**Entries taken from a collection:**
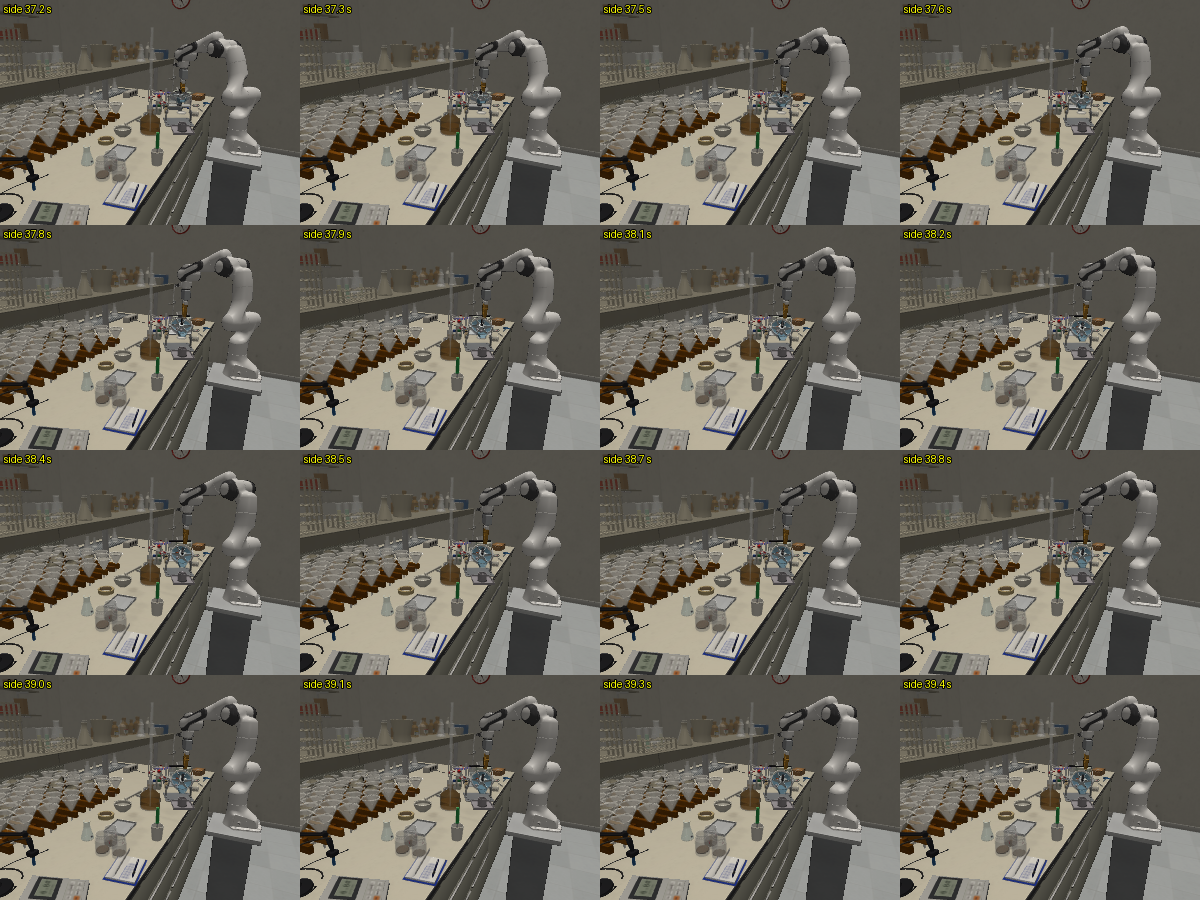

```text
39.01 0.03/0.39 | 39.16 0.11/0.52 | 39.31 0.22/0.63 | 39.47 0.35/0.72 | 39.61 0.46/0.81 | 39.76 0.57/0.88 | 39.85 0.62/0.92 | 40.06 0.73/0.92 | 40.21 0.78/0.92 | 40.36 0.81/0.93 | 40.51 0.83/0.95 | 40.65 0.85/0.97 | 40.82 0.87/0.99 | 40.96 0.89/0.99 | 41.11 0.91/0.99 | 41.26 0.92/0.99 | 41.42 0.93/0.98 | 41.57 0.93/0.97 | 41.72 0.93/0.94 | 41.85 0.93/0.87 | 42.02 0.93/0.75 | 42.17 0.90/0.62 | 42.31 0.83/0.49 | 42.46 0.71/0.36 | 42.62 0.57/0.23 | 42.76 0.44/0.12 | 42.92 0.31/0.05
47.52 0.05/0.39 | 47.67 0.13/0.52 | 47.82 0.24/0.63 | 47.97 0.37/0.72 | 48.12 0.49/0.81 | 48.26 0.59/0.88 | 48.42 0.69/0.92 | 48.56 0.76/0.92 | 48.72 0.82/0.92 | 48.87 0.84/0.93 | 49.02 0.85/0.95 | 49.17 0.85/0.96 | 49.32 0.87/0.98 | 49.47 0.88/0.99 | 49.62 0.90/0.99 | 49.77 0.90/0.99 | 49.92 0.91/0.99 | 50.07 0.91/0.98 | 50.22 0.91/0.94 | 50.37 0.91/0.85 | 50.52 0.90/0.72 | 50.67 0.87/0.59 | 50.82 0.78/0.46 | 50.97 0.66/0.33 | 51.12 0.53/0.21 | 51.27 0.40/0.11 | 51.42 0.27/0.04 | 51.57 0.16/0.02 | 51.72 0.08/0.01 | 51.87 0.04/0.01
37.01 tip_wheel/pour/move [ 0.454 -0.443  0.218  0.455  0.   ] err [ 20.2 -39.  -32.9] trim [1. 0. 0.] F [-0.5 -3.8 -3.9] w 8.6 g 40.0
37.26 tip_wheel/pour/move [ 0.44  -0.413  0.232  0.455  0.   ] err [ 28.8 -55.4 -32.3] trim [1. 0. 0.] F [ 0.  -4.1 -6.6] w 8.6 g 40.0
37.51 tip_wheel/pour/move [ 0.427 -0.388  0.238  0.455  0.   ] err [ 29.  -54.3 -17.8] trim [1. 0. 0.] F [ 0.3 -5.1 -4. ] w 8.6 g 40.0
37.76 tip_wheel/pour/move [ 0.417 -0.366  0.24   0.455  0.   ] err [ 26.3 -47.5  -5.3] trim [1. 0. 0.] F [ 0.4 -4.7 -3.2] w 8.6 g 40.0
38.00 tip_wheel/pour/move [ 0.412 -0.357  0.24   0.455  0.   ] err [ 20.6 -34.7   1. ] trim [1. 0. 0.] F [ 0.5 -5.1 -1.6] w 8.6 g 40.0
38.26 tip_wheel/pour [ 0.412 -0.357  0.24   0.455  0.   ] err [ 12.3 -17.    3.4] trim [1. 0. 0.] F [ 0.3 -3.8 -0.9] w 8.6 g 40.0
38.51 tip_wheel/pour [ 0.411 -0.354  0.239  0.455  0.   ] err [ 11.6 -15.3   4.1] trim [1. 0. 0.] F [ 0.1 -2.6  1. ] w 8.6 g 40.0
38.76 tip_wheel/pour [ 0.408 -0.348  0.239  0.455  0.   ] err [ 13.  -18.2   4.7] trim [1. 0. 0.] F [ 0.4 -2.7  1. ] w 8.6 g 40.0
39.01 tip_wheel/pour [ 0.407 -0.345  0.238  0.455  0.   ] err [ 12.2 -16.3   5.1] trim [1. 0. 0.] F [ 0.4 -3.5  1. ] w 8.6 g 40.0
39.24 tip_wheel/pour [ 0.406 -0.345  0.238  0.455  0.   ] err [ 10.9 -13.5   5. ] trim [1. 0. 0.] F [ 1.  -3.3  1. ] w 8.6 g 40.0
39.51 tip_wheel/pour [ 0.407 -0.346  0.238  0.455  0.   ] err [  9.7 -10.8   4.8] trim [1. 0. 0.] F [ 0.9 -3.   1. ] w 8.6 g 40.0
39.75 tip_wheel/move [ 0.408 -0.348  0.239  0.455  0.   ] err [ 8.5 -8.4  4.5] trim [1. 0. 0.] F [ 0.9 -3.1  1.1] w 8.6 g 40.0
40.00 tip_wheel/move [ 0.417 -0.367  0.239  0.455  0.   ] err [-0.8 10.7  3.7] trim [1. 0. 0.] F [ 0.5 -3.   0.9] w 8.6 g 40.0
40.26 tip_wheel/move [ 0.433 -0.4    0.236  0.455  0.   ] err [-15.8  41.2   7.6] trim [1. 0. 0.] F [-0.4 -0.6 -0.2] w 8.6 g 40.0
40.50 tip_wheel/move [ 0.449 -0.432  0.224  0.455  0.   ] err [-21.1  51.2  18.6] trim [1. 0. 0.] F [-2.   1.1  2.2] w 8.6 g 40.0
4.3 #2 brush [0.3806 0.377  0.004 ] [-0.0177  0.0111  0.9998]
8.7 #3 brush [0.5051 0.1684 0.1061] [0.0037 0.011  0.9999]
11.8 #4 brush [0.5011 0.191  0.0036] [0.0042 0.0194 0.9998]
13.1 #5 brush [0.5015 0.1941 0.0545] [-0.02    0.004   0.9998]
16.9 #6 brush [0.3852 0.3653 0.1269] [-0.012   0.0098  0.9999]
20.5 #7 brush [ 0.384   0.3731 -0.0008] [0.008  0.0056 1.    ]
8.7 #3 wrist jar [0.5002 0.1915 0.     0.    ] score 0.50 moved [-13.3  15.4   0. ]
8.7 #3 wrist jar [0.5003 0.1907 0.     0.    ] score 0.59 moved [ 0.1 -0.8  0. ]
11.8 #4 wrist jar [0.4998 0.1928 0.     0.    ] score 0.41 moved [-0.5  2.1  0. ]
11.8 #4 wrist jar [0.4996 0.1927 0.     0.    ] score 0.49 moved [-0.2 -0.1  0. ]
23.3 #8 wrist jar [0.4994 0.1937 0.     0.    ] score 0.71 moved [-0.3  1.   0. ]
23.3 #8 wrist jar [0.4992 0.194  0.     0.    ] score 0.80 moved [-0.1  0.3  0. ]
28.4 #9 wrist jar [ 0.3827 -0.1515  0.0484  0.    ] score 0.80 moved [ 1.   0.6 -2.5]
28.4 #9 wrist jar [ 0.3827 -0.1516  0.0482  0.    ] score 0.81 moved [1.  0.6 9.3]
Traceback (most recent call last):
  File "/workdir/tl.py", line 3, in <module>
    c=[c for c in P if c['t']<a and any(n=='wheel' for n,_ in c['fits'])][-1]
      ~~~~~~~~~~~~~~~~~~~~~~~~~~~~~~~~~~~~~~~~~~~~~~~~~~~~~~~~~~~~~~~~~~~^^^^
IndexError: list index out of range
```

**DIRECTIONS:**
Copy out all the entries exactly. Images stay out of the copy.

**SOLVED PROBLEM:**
```text
39.01 0.03/0.39 | 39.16 0.11/0.52 | 39.31 0.22/0.63 | 39.47 0.35/0.72 | 39.61 0.46/0.81 | 39.76 0.57/0.88 | 39.85 0.62/0.92 | 40.06 0.73/0.92 | 40.21 0.78/0.92 | 40.36 0.81/0.93 | 40.51 0.83/0.95 | 40.65 0.85/0.97 | 40.82 0.87/0.99 | 40.96 0.89/0.99 | 41.11 0.91/0.99 | 41.26 0.92/0.99 | 41.42 0.93/0.98 | 41.57 0.93/0.97 | 41.72 0.93/0.94 | 41.85 0.93/0.87 | 42.02 0.93/0.75 | 42.17 0.90/0.62 | 42.31 0.83/0.49 | 42.46 0.71/0.36 | 42.62 0.57/0.23 | 42.76 0.44/0.12 | 42.92 0.31/0.05
47.52 0.05/0.39 | 47.67 0.13/0.52 | 47.82 0.24/0.63 | 47.97 0.37/0.72 | 48.12 0.49/0.81 | 48.26 0.59/0.88 | 48.42 0.69/0.92 | 48.56 0.76/0.92 | 48.72 0.82/0.92 | 48.87 0.84/0.93 | 49.02 0.85/0.95 | 49.17 0.85/0.96 | 49.32 0.87/0.98 | 49.47 0.88/0.99 | 49.62 0.90/0.99 | 49.77 0.90/0.99 | 49.92 0.91/0.99 | 50.07 0.91/0.98 | 50.22 0.91/0.94 | 50.37 0.91/0.85 | 50.52 0.90/0.72 | 50.67 0.87/0.59 | 50.82 0.78/0.46 | 50.97 0.66/0.33 | 51.12 0.53/0.21 | 51.27 0.40/0.11 | 51.42 0.27/0.04 | 51.57 0.16/0.02 | 51.72 0.08/0.01 | 51.87 0.04/0.01
37.01 tip_wheel/pour/move [ 0.454 -0.443  0.218  0.455  0.   ] err [ 20.2 -39.  -32.9] trim [1. 0. 0.] F [-0.5 -3.8 -3.9] w 8.6 g 40.0
37.26 tip_wheel/pour/move [ 0.44  -0.413  0.232  0.455  0.   ] err [ 28.8 -55.4 -32.3] trim [1. 0. 0.] F [ 0.  -4.1 -6.6] w 8.6 g 40.0
37.51 tip_wheel/pour/move [ 0.427 -0.388  0.238  0.455  0.   ] err [ 29.  -54.3 -17.8] trim [1. 0. 0.] F [ 0.3 -5.1 -4. ] w 8.6 g 40.0
37.76 tip_wheel/pour/move [ 0.417 -0.366  0.24   0.455  0.   ] err [ 26.3 -47.5  -5.3] trim [1. 0. 0.] F [ 0.4 -4.7 -3.2] w 8.6 g 40.0
38.00 tip_wheel/pour/move [ 0.412 -0.357  0.24   0.455  0.   ] err [ 20.6 -34.7   1. ] trim [1. 0. 0.] F [ 0.5 -5.1 -1.6] w 8.6 g 40.0
38.26 tip_wheel/pour [ 0.412 -0.357  0.24   0.455  0.   ] err [ 12.3 -17.    3.4] trim [1. 0. 0.] F [ 0.3 -3.8 -0.9] w 8.6 g 40.0
38.51 tip_wheel/pour [ 0.411 -0.354  0.239  0.455  0.   ] err [ 11.6 -15.3   4.1] trim [1. 0. 0.] F [ 0.1 -2.6  1. ] w 8.6 g 40.0
38.76 tip_wheel/pour [ 0.408 -0.348  0.239  0.455  0.   ] err [ 13.  -18.2   4.7] trim [1. 0. 0.] F [ 0.4 -2.7  1. ] w 8.6 g 40.0
39.01 tip_wheel/pour [ 0.407 -0.345  0.238  0.455  0.   ] err [ 12.2 -16.3   5.1] trim [1. 0. 0.] F [ 0.4 -3.5  1. ] w 8.6 g 40.0
39.24 tip_wheel/pour [ 0.406 -0.345  0.238  0.455  0.   ] err [ 10.9 -13.5   5. ] trim [1. 0. 0.] F [ 1.  -3.3  1. ] w 8.6 g 40.0
39.51 tip_wheel/pour [ 0.407 -0.346  0.238  0.455  0.   ] err [  9.7 -10.8   4.8] trim [1. 0. 0.] F [ 0.9 -3.   1. ] w 8.6 g 40.0
39.75 tip_wheel/move [ 0.408 -0.348  0.239  0.455  0.   ] err [ 8.5 -8.4  4.5] trim [1. 0. 0.] F [ 0.9 -3.1  1.1] w 8.6 g 40.0
40.00 tip_wheel/move [ 0.417 -0.367  0.239  0.455  0.   ] err [-0.8 10.7  3.7] trim [1. 0. 0.] F [ 0.5 -3.   0.9] w 8.6 g 40.0
40.26 tip_wheel/move [ 0.433 -0.4    0.236  0.455  0.   ] err [-15.8  41.2   7.6] trim [1. 0. 0.] F [-0.4 -0.6 -0.2] w 8.6 g 40.0
40.50 tip_wheel/move [ 0.449 -0.432  0.224  0.455  0.   ] err [-21.1  51.2  18.6] trim [1. 0. 0.] F [-2.   1.1  2.2] w 8.6 g 40.0
4.3 #2 brush [0.3806 0.377  0.004 ] [-0.0177  0.0111  0.9998]
8.7 #3 brush [0.5051 0.1684 0.1061] [0.0037 0.011  0.9999]
11.8 #4 brush [0.5011 0.191  0.0036] [0.0042 0.0194 0.9998]
13.1 #5 brush [0.5015 0.1941 0.0545] [-0.02    0.004   0.9998]
16.9 #6 brush [0.3852 0.3653 0.1269] [-0.012   0.0098  0.9999]
20.5 #7 brush [ 0.384   0.3731 -0.0008] [0.008  0.0056 1.    ]
8.7 #3 wrist jar [0.5002 0.1915 0.     0.    ] score 0.50 moved [-13.3  15.4   0. ]
8.7 #3 wrist jar [0.5003 0.1907 0.     0.    ] score 0.59 moved [ 0.1 -0.8  0. ]
11.8 #4 wrist jar [0.4998 0.1928 0.     0.    ] score 0.41 moved [-0.5  2.1  0. ]
11.8 #4 wrist jar [0.4996 0.1927 0.     0.    ] score 0.49 moved [-0.2 -0.1  0. ]
23.3 #8 wrist jar [0.4994 0.1937 0.     0.    ] score 0.71 moved [-0.3  1.   0. ]
23.3 #8 wrist jar [0.4992 0.194  0.     0.    ] score 0.80 moved [-0.1  0.3  0. ]
28.4 #9 wrist jar [ 0.3827 -0.1515  0.0484  0.    ] score 0.80 moved [ 1.   0.6 -2.5]
28.4 #9 wrist jar [ 0.3827 -0.1516  0.0482  0.    ] score 0.81 moved [1.  0.6 9.3]
Traceback (most recent call last):
  File "/workdir/tl.py", line 3, in <module>
    c=[c for c in P if c['t']<a and any(n=='wheel' for n,_ in c['fits'])][-1]
      ~~~~~~~~~~~~~~~~~~~~~~~~~~~~~~~~~~~~~~~~~~~~~~~~~~~~~~~~~~~~~~~~~~~^^^^
IndexError: list index out of range
```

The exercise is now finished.